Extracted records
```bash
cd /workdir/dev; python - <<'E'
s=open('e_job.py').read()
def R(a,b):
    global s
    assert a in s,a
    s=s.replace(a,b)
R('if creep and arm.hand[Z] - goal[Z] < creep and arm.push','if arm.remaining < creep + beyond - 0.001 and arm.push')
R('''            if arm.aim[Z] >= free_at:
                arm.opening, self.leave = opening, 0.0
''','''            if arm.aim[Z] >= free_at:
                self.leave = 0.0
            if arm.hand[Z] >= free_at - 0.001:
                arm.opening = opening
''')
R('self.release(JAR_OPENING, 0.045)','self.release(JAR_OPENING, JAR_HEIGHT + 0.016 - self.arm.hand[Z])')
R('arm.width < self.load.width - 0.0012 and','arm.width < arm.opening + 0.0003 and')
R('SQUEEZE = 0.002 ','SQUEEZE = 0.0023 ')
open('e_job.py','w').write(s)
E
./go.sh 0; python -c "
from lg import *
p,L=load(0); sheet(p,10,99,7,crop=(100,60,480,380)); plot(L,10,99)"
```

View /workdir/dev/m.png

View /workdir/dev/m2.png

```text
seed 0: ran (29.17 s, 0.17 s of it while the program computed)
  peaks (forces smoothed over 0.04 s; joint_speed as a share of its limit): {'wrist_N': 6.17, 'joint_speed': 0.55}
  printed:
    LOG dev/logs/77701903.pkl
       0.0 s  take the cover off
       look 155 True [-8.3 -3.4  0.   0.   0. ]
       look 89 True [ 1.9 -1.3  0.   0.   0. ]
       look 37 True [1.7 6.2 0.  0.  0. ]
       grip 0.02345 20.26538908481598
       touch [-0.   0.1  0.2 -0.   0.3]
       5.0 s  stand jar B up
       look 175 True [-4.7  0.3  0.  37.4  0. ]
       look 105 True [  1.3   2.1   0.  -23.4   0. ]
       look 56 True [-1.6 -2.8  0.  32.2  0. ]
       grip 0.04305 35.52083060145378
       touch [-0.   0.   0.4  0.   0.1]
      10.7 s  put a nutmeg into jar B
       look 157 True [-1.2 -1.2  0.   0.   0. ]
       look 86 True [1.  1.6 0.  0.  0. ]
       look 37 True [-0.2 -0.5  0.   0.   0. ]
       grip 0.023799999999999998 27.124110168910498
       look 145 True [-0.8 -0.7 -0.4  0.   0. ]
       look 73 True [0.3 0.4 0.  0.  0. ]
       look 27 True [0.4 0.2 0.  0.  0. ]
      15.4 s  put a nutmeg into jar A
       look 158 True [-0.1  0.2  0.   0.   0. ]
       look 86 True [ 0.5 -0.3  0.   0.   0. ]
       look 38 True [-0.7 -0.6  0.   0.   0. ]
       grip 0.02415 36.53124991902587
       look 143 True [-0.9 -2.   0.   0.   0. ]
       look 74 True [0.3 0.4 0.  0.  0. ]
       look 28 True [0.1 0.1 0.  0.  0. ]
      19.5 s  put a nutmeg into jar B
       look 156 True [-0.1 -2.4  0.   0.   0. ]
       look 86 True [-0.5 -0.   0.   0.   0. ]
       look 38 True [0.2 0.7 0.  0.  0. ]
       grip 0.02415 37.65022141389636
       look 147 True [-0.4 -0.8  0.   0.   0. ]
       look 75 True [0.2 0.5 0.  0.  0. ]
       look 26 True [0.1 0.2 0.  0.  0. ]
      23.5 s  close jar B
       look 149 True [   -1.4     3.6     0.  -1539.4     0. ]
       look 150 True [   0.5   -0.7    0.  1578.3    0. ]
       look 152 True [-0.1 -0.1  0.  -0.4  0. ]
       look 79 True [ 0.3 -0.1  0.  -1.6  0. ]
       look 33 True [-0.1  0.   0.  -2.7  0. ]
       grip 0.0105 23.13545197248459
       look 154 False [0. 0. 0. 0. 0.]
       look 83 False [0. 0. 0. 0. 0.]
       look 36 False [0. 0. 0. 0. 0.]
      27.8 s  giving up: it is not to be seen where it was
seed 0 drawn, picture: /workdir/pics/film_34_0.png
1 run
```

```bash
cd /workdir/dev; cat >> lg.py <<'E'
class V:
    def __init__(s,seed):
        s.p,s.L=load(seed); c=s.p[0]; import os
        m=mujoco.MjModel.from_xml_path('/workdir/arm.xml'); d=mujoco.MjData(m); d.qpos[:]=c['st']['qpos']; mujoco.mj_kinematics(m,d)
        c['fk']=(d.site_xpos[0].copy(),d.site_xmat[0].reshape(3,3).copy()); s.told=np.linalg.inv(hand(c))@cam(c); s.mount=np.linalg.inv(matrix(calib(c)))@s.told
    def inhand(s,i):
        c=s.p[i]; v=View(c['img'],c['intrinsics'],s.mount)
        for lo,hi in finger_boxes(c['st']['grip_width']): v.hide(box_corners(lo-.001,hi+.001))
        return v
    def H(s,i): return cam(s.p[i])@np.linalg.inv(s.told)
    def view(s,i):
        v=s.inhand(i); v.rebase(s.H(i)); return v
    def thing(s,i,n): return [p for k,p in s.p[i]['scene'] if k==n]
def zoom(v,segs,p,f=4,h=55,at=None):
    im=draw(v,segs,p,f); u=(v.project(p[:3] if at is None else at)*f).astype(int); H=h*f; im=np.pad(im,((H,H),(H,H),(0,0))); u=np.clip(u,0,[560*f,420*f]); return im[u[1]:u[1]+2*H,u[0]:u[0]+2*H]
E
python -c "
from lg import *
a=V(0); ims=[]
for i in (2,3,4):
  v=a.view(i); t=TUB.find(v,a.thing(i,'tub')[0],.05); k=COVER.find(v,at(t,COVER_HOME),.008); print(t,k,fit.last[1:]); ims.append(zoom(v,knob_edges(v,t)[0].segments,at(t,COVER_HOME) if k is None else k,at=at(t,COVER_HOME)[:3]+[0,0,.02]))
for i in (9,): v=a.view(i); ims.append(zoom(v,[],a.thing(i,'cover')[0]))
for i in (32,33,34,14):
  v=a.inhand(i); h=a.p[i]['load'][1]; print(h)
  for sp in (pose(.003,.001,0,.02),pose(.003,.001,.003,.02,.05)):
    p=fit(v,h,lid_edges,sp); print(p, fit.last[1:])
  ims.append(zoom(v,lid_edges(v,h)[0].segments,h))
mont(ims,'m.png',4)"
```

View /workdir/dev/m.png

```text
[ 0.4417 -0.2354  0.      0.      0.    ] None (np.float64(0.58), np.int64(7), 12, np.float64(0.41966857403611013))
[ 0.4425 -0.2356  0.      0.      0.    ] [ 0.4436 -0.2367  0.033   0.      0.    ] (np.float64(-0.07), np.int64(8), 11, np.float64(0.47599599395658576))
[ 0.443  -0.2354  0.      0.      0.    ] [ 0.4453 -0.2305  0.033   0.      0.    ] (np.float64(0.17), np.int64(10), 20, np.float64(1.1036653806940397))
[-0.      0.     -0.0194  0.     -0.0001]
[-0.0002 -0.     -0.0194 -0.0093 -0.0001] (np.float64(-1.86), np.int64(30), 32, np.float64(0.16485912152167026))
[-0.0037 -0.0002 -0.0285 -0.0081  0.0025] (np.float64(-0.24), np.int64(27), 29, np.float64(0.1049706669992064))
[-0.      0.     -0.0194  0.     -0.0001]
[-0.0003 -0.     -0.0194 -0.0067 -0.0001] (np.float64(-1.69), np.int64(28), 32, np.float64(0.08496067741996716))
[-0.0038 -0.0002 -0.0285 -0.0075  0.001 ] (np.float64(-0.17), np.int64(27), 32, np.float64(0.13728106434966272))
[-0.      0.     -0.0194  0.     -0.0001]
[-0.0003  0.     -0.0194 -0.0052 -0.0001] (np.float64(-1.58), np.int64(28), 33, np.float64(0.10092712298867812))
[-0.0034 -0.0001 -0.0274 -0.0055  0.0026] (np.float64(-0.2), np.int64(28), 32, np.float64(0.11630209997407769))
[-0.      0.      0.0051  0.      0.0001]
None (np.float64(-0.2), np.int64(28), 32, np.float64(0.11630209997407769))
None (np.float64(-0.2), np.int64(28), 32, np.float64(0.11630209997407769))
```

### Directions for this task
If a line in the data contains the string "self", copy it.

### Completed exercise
                arm.opening, self.leave = opening, 0.0
                self.leave = 0.0
R('self.release(JAR_OPENING, 0.045)','self.release(JAR_OPENING, JAR_HEIGHT + 0.016 - self.arm.hand[Z])')
R('arm.width < self.load.width - 0.0012 and','arm.width < arm.opening + 0.0003 and')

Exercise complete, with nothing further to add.